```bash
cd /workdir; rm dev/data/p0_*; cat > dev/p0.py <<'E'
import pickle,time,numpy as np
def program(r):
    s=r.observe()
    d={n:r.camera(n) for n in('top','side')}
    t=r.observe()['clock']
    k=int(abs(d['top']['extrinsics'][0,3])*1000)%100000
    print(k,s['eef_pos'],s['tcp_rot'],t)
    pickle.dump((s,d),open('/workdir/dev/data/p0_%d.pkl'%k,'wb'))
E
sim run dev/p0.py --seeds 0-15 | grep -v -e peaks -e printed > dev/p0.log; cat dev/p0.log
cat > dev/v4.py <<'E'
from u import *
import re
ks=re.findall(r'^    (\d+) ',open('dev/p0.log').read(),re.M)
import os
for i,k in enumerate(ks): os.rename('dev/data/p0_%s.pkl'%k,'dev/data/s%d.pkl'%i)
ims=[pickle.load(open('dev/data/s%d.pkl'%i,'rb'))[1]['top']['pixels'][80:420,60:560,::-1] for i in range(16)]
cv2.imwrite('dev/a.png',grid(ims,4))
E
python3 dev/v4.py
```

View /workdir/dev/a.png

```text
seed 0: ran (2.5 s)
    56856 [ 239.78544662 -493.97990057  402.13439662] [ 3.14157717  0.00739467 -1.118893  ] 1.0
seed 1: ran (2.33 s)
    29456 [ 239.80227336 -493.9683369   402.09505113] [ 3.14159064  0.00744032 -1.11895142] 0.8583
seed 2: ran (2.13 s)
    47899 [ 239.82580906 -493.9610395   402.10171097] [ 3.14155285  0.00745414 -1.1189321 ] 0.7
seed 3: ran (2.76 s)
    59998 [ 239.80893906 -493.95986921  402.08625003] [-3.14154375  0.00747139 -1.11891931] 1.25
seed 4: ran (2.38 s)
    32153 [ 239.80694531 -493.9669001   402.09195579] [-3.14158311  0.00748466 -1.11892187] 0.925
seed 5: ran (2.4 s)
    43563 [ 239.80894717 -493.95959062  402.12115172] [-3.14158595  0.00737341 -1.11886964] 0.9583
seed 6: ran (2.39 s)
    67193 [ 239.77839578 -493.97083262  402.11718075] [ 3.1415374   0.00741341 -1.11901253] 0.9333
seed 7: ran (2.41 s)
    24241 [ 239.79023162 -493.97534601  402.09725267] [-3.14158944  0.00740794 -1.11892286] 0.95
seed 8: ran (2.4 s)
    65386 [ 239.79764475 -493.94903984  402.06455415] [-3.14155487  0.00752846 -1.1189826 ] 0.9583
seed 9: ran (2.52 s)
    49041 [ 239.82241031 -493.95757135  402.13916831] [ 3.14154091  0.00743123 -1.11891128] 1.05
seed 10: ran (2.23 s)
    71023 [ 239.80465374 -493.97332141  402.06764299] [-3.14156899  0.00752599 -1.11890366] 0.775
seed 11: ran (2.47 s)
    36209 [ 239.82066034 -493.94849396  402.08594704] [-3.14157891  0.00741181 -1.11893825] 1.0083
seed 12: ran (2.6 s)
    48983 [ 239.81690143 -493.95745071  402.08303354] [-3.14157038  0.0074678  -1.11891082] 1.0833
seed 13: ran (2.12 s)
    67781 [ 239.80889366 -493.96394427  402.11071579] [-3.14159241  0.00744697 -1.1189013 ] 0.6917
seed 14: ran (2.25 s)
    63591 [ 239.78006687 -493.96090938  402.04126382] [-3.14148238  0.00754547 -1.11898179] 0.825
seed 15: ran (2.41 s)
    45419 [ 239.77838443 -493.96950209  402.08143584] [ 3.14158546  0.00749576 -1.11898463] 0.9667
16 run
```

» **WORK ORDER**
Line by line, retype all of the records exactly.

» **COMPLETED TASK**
```bash
cd /workdir; rm dev/data/p0_*; cat > dev/p0.py <<'E'
import pickle,time,numpy as np
def program(r):
    s=r.observe()
    d={n:r.camera(n) for n in('top','side')}
    t=r.observe()['clock']
    k=int(abs(d['top']['extrinsics'][0,3])*1000)%100000
    print(k,s['eef_pos'],s['tcp_rot'],t)
    pickle.dump((s,d),open('/workdir/dev/data/p0_%d.pkl'%k,'wb'))
E
sim run dev/p0.py --seeds 0-15 | grep -v -e peaks -e printed > dev/p0.log; cat dev/p0.log
cat > dev/v4.py <<'E'
from u import *
import re
ks=re.findall(r'^    (\d+) ',open('dev/p0.log').read(),re.M)
import os
for i,k in enumerate(ks): os.rename('dev/data/p0_%s.pkl'%k,'dev/data/s%d.pkl'%i)
ims=[pickle.load(open('dev/data/s%d.pkl'%i,'rb'))[1]['top']['pixels'][80:420,60:560,::-1] for i in range(16)]
cv2.imwrite('dev/a.png',grid(ims,4))
E
python3 dev/v4.py
```

View /workdir/dev/a.png

```text
seed 0: ran (2.5 s)
    56856 [ 239.78544662 -493.97990057  402.13439662] [ 3.14157717  0.00739467 -1.118893  ] 1.0
seed 1: ran (2.33 s)
    29456 [ 239.80227336 -493.9683369   402.09505113] [ 3.14159064  0.00744032 -1.11895142] 0.8583
seed 2: ran (2.13 s)
    47899 [ 239.82580906 -493.9610395   402.10171097] [ 3.14155285  0.00745414 -1.1189321 ] 0.7
seed 3: ran (2.76 s)
    59998 [ 239.80893906 -493.95986921  402.08625003] [-3.14154375  0.00747139 -1.11891931] 1.25
seed 4: ran (2.38 s)
    32153 [ 239.80694531 -493.9669001   402.09195579] [-3.14158311  0.00748466 -1.11892187] 0.925
seed 5: ran (2.4 s)
    43563 [ 239.80894717 -493.95959062  402.12115172] [-3.14158595  0.00737341 -1.11886964] 0.9583
seed 6: ran (2.39 s)
    67193 [ 239.77839578 -493.97083262  402.11718075] [ 3.1415374   0.00741341 -1.11901253] 0.9333
seed 7: ran (2.41 s)
    24241 [ 239.79023162 -493.97534601  402.09725267] [-3.14158944  0.00740794 -1.11892286] 0.95
seed 8: ran (2.4 s)
    65386 [ 239.79764475 -493.94903984  402.06455415] [-3.14155487  0.00752846 -1.1189826 ] 0.9583
seed 9: ran (2.52 s)
    49041 [ 239.82241031 -493.95757135  402.13916831] [ 3.14154091  0.00743123 -1.11891128] 1.05
seed 10: ran (2.23 s)
    71023 [ 239.80465374 -493.97332141  402.06764299] [-3.14156899  0.00752599 -1.11890366] 0.775
seed 11: ran (2.47 s)
    36209 [ 239.82066034 -493.94849396  402.08594704] [-3.14157891  0.00741181 -1.11893825] 1.0083
seed 12: ran (2.6 s)
    48983 [ 239.81690143 -493.95745071  402.08303354] [-3.14157038  0.0074678  -1.11891082] 1.0833
seed 13: ran (2.12 s)
    67781 [ 239.80889366 -493.96394427  402.11071579] [-3.14159241  0.00744697 -1.1189013 ] 0.6917
seed 14: ran (2.25 s)
    63591 [ 239.78006687 -493.96090938  402.04126382] [-3.14148238  0.00754547 -1.11898179] 0.825
seed 15: ran (2.41 s)
    45419 [ 239.77838443 -493.96950209  402.08143584] [ 3.14158546  0.00749576 -1.11898463] 0.9667
16 run
```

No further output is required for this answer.